Ловин
На р. Ловине и не в дали от северного берега огромного озера Замглая, в 30 верстах от Городни, с храмом св. Троицы.
Вот рассказ старика Веребья о прежнем житье Ловинцев.
«На сиом мисти, де теперь протекае ричка Ловинка, не було полянки, а була здорова зарость, глушь, никто не ходил сюды: бо жив тут атаман Анан с своими молодцами, которые тульки те и робили, що оббирали людей. Раз си Ананы завернули и к нам в хату. Старий батько сидив на услони, а мати и старши браты – на палатях, сам же я на припичку. Увишовши в хату и помолившись, як слидуе Богу, один из Ананов и каже: што, хозяин, можно у тебя отдохнуть? Батько мой, почесавши голову и оглядевши их с нуг до головы, каже: а кто вы таки за люди и откуль? Мы есть люди частники, а идемо от царя собирать подать, отвитив один из Ананов. Муй батько попросив их садитця, а я с старшими братьями своими вишел на двор подывитись, на чум вони приихали? Коли мы були на двори, то разбойники которы полегли, а которы ище ходили. От один из тых, которы лежали, и каже батьку: хозяин! Нет ли у тебя квасу? Е, одвитив батько. Взяв питунчик и пошов у комору, щоб зачерпнуть. Тульки вун начав выходить из дверей, аж один из разбойников, схопивсь з разу, ухватив питунчик другий, як улупить батька мого по голови: то вин так и бухнувсь залившись кровию и ничего не тямячи.
Мать наша гурко начала побиватись и плакати по батьку: вона думала, що вон уже вмер. Браты мои, почувши з двора матерний голос, вбигли в хату и побачивше таке каверзне дило, не тямили, що и робить и стоялы билы, як стена. Отто трохи очумавшись один из них каже: а хто се наробив, хто мого батька убив? Довго розбойники молчали, да двигали плечами, мов то не знают; а потым один и каже: то сделал вон тот, который лежит. – Почувши се браты мои, зразу очнулись от переляку и як начали давать ему тумакув и ногами и руками, то у сучаго сына и юшка ротом и носом потекла.

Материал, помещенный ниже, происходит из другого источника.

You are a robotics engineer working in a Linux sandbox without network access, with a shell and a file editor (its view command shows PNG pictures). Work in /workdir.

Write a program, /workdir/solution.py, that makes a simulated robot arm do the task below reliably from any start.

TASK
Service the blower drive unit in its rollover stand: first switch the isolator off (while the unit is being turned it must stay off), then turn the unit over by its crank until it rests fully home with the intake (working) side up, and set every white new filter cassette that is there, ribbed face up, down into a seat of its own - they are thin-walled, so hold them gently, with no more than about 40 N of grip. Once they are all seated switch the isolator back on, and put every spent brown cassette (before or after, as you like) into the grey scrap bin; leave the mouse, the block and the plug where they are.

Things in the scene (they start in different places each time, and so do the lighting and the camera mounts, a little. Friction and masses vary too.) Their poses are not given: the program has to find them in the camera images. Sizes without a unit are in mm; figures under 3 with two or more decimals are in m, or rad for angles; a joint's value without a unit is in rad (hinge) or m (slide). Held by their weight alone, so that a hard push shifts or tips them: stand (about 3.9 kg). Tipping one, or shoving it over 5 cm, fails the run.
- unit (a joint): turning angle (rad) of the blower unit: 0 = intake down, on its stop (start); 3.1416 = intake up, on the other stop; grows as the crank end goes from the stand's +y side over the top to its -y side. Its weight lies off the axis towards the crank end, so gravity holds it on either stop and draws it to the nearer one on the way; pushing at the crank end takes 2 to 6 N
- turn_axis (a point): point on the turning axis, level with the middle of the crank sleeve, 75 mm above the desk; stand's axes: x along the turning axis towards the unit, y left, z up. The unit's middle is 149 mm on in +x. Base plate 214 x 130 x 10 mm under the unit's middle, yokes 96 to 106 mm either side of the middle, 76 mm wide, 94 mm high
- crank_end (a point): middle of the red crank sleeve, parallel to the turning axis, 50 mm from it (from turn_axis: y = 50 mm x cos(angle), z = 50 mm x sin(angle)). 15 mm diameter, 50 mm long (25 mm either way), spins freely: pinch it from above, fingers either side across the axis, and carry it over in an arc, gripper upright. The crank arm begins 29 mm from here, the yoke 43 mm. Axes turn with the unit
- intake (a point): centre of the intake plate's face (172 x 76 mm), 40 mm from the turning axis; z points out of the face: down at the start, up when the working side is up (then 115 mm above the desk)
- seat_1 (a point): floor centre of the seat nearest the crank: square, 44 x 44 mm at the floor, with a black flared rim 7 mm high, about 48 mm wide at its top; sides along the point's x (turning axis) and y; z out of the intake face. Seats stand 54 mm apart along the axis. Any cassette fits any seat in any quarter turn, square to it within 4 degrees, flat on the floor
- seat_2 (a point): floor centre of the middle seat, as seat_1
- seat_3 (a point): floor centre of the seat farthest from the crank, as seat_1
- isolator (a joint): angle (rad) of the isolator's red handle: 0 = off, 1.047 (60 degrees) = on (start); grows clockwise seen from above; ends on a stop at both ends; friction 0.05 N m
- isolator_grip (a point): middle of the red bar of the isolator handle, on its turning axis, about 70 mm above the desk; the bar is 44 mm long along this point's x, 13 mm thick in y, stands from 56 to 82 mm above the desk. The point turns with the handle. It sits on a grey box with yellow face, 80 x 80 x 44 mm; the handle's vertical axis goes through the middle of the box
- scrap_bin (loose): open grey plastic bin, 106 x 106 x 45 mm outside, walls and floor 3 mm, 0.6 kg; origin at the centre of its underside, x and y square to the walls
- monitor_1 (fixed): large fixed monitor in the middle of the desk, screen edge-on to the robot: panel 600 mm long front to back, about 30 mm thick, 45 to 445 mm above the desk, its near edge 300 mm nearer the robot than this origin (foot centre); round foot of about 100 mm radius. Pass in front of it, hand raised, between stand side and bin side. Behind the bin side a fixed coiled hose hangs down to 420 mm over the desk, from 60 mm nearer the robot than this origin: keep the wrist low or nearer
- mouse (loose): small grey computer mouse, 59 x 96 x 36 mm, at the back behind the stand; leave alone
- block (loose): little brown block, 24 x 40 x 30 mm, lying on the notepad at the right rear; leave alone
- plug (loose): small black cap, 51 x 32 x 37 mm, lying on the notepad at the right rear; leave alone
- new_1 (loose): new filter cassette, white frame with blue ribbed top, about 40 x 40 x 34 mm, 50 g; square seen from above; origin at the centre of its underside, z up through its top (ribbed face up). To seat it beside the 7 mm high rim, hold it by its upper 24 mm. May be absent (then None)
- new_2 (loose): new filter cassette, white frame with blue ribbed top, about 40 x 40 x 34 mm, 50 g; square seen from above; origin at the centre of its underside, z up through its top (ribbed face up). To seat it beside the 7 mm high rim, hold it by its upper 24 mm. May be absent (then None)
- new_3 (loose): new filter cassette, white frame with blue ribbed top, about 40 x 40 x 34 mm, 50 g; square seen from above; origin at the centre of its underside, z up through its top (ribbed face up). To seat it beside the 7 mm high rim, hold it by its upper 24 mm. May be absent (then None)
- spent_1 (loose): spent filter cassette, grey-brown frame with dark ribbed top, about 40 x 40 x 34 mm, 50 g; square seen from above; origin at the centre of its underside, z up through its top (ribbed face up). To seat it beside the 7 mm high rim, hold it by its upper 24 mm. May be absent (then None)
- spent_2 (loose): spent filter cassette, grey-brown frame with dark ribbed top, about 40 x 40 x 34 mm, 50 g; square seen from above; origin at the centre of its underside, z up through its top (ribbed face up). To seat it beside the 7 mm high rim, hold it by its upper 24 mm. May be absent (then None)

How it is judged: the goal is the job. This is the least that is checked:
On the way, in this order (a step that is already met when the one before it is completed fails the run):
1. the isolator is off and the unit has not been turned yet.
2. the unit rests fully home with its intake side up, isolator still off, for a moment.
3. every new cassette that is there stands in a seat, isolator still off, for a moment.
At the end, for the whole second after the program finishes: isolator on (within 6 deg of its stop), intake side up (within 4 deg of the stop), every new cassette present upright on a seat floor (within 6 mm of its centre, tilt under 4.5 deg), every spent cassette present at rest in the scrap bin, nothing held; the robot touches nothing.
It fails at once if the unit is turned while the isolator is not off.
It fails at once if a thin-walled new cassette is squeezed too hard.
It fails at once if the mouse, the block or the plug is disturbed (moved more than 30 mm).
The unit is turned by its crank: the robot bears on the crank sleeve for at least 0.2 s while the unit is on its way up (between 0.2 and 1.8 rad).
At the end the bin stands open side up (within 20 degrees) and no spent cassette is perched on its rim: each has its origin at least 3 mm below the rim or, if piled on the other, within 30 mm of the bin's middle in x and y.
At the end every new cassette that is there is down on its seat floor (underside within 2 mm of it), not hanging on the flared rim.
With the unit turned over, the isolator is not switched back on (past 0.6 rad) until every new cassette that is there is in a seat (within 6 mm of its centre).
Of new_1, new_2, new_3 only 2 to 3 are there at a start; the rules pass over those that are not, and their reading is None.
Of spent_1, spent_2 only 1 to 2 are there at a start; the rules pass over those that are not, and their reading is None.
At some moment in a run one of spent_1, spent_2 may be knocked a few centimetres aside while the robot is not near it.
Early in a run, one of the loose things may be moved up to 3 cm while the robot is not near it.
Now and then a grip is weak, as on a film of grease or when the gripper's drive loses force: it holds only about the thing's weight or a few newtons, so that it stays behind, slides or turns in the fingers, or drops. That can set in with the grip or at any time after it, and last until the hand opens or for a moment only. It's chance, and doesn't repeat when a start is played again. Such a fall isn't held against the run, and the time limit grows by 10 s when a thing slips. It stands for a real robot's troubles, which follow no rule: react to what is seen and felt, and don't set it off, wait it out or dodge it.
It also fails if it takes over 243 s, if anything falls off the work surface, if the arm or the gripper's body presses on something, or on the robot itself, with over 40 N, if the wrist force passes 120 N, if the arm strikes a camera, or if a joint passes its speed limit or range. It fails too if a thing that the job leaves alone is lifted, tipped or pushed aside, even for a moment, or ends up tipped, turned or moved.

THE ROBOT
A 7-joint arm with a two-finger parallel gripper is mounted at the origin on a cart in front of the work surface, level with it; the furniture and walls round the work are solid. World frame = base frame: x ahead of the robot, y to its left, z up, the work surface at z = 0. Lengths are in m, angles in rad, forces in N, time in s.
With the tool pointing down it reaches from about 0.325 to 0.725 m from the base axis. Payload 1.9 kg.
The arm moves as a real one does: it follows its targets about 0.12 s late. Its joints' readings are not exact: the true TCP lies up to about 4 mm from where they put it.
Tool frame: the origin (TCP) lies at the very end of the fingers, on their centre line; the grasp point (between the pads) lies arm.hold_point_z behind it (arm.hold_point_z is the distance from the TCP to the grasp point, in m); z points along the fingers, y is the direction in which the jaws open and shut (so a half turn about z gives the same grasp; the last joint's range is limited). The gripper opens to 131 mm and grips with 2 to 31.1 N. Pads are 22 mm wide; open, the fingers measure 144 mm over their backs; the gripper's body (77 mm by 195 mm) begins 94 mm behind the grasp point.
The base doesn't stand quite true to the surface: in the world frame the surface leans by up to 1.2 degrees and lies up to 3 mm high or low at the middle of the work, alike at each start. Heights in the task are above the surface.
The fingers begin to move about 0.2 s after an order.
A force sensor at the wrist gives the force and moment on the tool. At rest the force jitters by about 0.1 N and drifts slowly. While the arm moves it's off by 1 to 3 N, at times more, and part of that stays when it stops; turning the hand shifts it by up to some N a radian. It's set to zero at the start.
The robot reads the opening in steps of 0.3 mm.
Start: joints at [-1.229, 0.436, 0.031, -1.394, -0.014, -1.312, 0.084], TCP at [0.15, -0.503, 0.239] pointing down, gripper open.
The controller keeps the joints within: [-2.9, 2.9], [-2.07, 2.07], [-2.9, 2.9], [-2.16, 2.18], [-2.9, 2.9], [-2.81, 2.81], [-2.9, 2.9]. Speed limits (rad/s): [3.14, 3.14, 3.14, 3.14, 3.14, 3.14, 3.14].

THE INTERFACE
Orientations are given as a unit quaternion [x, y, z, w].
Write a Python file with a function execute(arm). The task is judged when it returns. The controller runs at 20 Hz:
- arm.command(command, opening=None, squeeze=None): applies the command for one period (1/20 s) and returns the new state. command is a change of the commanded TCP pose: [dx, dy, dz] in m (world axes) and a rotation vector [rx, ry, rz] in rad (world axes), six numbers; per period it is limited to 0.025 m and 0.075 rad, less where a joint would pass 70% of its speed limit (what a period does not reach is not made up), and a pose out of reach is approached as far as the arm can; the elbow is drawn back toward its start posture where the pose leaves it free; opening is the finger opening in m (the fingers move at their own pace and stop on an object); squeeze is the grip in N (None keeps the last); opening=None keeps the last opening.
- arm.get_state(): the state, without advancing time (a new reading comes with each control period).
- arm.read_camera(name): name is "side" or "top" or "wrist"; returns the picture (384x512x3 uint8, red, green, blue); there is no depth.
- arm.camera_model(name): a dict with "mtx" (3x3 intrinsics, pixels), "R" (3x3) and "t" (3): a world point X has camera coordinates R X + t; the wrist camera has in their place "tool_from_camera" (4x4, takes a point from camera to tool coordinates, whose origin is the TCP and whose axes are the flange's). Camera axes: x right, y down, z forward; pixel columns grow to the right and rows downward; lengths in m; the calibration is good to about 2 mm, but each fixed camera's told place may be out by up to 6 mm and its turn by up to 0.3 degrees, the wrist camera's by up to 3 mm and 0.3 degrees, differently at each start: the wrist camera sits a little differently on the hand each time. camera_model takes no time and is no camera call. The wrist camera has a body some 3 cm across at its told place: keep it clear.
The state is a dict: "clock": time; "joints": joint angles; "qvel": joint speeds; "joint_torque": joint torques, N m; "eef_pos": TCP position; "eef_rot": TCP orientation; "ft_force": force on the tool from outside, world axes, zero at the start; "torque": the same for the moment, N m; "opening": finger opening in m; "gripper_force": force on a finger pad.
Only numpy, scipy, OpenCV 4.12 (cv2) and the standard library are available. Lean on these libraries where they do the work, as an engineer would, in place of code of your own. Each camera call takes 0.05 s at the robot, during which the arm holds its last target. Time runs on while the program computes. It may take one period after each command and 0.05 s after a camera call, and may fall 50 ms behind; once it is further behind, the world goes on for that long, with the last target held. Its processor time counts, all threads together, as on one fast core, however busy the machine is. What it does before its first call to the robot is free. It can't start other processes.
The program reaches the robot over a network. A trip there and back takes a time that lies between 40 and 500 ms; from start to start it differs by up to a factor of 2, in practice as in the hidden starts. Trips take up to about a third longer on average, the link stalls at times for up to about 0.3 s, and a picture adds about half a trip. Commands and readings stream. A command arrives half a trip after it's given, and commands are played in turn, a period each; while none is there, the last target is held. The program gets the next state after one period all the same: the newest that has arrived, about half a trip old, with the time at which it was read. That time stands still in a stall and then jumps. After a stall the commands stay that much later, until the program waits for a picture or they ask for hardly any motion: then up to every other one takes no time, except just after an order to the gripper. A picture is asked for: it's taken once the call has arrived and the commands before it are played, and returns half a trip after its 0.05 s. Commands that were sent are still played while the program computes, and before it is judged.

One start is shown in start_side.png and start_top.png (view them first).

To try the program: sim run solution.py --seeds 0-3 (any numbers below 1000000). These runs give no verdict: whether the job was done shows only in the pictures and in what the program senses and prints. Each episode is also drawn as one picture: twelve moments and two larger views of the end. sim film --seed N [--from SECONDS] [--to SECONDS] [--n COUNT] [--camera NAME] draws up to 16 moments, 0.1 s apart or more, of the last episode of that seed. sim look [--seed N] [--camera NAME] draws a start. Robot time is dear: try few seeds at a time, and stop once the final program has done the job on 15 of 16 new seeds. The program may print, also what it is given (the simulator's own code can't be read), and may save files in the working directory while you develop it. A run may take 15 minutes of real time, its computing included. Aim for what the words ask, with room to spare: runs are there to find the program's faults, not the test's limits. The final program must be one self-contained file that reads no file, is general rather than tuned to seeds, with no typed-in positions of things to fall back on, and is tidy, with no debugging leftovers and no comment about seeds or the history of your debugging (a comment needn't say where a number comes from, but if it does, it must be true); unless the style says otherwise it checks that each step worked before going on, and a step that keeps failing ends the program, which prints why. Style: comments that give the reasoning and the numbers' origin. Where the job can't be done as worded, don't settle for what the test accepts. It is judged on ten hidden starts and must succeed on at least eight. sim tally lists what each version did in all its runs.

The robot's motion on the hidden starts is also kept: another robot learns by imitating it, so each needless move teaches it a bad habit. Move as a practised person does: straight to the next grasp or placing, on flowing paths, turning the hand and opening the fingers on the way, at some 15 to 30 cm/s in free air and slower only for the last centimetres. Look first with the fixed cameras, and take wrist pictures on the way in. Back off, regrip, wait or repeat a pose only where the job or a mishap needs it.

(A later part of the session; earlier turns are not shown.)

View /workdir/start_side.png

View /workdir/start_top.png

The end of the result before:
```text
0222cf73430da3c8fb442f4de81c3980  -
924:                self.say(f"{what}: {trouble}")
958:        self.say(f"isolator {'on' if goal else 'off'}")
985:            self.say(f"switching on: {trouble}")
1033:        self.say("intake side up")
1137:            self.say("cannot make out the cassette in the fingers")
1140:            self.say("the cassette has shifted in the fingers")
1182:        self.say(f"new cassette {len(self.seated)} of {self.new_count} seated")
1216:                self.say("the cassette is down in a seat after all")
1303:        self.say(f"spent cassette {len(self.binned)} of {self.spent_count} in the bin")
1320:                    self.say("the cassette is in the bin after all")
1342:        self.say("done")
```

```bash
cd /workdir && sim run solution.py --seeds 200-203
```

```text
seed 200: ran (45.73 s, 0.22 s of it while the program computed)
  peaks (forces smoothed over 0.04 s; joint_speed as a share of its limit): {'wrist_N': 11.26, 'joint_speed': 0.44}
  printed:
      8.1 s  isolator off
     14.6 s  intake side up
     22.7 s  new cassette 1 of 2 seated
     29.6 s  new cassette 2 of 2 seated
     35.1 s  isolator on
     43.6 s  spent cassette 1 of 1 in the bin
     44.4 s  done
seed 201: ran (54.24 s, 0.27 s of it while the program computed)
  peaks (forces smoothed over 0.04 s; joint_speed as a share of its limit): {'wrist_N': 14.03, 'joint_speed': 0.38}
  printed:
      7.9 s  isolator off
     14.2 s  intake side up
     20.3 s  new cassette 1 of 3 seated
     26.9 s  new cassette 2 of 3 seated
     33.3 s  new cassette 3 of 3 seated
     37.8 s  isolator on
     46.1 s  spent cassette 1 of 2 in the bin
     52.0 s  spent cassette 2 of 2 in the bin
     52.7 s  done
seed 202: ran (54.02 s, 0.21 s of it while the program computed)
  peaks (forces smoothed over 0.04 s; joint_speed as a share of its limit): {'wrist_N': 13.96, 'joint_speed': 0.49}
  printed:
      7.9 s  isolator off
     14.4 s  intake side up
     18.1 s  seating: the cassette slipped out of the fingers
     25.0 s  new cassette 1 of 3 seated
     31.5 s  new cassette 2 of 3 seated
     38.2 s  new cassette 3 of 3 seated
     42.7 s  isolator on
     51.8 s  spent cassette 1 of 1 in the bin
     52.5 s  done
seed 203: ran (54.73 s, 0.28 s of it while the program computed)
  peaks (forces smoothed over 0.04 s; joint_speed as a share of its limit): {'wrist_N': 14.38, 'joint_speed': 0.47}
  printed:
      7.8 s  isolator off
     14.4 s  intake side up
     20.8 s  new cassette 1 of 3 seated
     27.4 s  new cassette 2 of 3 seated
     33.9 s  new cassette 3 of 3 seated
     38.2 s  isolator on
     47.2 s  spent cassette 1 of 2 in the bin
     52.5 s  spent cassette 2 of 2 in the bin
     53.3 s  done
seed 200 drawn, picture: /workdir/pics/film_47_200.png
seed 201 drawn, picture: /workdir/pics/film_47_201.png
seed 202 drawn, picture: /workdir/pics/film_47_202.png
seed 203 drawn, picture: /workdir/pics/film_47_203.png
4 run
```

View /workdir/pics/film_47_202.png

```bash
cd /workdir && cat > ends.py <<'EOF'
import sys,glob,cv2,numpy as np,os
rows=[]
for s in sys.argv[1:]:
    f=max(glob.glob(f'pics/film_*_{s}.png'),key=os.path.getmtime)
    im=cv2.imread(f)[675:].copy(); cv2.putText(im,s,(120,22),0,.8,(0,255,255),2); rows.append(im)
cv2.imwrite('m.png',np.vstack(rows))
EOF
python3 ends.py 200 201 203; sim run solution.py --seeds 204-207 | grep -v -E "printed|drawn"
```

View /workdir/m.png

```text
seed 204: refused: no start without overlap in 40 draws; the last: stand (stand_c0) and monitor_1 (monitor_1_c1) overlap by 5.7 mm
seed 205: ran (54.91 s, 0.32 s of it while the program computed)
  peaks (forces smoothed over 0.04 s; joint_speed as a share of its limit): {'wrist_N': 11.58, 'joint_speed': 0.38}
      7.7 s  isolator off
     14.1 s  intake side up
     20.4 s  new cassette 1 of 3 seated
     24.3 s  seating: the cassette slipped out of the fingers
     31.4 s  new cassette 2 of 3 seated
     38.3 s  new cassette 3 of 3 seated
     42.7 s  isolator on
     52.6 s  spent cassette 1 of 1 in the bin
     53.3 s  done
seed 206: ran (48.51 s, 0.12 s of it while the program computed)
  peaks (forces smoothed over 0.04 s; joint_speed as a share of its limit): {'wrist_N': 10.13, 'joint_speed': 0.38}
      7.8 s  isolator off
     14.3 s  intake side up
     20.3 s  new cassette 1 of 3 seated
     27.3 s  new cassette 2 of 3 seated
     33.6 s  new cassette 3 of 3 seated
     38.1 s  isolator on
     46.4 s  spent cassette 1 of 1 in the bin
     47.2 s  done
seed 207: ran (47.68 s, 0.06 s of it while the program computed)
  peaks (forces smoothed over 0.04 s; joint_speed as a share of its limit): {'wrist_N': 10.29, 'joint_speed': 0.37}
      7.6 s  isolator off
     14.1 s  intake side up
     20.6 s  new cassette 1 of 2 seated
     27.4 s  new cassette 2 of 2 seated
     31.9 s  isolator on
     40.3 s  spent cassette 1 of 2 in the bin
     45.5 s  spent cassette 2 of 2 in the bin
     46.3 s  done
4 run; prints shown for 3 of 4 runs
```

Довго они довбасили егго, довго вони довбасили его, довго питали, наще вун таке каверзне дило зробив? Так ничего лежить як добрый кабан да все сопе, наче б то у кузни мих. Посли як уже стало ему не в терпеж таке лихо, вну обозвавсь: зделайте милость, пустите, – вот вам пятак серебром. – Получивши се брати мои, начали мирковать: що ж батька очнувсь, а его вже добре поколотили, возьмим пятак серебром, це добрий выкуп. Так отдубасивши, отпустили их, наказавши, щоб у друге не приходили; а то гирше буде и пятаком не отбудете.
Ну що ж бы вы думали вняли овны нашему слову? Ни: згодивши малу годину, воны вновь к нам прижаловали, тульки не с злом, а з доброю радою. Воны начали просить, щоб мы з ими жили дружно, кормили их кабунов и варили б им страву, а воны за се будут давать нам гроши. Справди, багато муй батько поживився тоди у них. Бувало, собере косарив да гребцив, а як придетца до расплаты, то пойде в комору, зачерпне ковшом из бодни грошей да и раздае: косару шаг а гребцу копийку. Такий був мой батько, вичный ему покой, грошовитый! Так его разбойники долюбливали»!
В 3 верстах от Ловина, не северо-западе, в глуши лесной, одна полянка поныне называется злодеевщиной; здесь жили разбойники.
Жители Ловина и соседних деревень, занимая почву глинистую и песчаную, мало получают с нее хлеба и занимаются гончарством; горшки свои развозят они верст за 100 и за 200, где выменивают себе хлеб.
Ныне в Ловинском приходе 857 м. и 890 ж. пола; земли в Ловине 2700 дес., в деревне Александровке 1330 дес. В Ловине и деревнях живет 430 м. 462 ж. евреев – хлебопашцев, частью на собственных, частью на арендуемых землях; но без присмотра – они плохо занимаются обработкой земли, а более добывают хлеб обманами.